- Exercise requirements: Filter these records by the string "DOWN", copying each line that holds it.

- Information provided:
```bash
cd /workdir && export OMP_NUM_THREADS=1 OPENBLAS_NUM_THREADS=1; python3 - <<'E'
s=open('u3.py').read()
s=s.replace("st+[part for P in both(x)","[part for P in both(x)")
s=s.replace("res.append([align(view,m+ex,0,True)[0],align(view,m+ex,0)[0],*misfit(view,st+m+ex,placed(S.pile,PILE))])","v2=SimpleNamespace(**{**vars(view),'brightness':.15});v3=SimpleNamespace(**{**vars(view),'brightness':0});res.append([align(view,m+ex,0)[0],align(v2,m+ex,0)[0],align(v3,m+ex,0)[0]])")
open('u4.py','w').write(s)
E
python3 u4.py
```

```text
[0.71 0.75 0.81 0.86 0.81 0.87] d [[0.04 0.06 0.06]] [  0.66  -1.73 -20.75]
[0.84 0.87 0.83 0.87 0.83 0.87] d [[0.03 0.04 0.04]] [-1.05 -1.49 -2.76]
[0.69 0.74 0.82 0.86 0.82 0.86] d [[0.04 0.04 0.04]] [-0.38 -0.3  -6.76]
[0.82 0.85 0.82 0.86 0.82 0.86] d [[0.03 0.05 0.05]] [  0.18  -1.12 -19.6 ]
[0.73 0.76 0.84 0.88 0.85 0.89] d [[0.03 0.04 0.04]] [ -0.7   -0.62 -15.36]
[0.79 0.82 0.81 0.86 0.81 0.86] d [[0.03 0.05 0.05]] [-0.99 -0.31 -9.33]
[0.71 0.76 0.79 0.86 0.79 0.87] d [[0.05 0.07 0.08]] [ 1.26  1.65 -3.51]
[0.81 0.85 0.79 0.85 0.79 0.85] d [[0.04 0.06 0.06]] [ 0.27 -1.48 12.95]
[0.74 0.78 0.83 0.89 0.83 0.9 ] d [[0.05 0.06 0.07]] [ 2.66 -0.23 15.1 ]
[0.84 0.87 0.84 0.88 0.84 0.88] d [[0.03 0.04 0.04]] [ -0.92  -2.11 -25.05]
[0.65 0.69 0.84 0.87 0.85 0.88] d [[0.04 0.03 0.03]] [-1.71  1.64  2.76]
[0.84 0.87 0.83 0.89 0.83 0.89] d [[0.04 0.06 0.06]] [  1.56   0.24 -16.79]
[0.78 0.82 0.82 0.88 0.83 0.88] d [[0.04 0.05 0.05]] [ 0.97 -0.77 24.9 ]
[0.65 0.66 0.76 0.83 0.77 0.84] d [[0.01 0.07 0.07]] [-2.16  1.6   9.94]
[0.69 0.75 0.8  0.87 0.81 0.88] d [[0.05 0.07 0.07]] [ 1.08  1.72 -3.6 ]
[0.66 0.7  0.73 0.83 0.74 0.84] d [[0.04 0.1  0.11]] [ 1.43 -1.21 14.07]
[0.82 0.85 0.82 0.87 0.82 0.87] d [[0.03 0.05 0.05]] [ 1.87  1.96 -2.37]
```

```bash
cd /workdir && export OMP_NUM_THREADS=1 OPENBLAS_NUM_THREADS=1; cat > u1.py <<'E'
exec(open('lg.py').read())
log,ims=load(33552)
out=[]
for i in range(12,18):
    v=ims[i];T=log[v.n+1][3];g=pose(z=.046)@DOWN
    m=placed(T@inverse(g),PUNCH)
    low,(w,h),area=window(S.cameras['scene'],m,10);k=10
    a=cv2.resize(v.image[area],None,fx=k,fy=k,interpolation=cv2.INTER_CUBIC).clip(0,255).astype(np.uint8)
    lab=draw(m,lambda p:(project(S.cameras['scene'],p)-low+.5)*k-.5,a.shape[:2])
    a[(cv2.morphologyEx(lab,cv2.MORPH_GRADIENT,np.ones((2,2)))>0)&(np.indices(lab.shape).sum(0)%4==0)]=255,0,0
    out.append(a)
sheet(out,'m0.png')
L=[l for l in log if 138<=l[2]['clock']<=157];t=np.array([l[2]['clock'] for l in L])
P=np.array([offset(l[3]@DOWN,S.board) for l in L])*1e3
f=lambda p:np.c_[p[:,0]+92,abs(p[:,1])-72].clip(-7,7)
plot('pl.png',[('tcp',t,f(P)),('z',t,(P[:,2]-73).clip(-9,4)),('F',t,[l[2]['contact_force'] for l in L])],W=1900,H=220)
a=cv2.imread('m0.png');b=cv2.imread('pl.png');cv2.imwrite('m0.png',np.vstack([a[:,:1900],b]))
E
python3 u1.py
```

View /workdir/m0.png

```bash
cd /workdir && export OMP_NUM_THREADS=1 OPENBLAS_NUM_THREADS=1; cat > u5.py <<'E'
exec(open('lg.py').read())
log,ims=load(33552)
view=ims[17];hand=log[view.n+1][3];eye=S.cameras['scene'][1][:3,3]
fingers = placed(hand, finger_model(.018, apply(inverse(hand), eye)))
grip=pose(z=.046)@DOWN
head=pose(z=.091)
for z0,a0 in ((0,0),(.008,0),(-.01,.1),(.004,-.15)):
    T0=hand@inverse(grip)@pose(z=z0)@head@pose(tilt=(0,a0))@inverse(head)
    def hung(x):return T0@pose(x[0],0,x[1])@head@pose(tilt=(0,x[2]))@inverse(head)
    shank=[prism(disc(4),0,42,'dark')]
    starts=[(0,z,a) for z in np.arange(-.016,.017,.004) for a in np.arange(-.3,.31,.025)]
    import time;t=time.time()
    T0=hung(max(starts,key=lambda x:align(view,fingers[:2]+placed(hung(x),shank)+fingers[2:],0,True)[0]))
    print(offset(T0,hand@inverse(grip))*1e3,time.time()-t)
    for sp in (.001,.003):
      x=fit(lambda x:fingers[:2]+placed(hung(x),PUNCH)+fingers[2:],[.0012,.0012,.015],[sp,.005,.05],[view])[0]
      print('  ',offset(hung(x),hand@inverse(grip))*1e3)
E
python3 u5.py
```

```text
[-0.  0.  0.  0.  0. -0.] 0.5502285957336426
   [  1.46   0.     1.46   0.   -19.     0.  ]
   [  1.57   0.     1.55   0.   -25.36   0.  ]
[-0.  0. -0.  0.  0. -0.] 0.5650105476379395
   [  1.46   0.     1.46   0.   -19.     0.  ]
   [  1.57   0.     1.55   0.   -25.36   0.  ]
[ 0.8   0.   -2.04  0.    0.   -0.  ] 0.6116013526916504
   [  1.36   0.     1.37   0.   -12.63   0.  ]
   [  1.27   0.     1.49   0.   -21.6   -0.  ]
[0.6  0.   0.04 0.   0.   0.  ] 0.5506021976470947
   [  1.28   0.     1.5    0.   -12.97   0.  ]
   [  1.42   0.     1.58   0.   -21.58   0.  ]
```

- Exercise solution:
    v=ims[i];T=log[v.n+1][3];g=pose(z=.046)@DOWN
P=np.array([offset(l[3]@DOWN,S.board) for l in L])*1e3
grip=pose(z=.046)@DOWN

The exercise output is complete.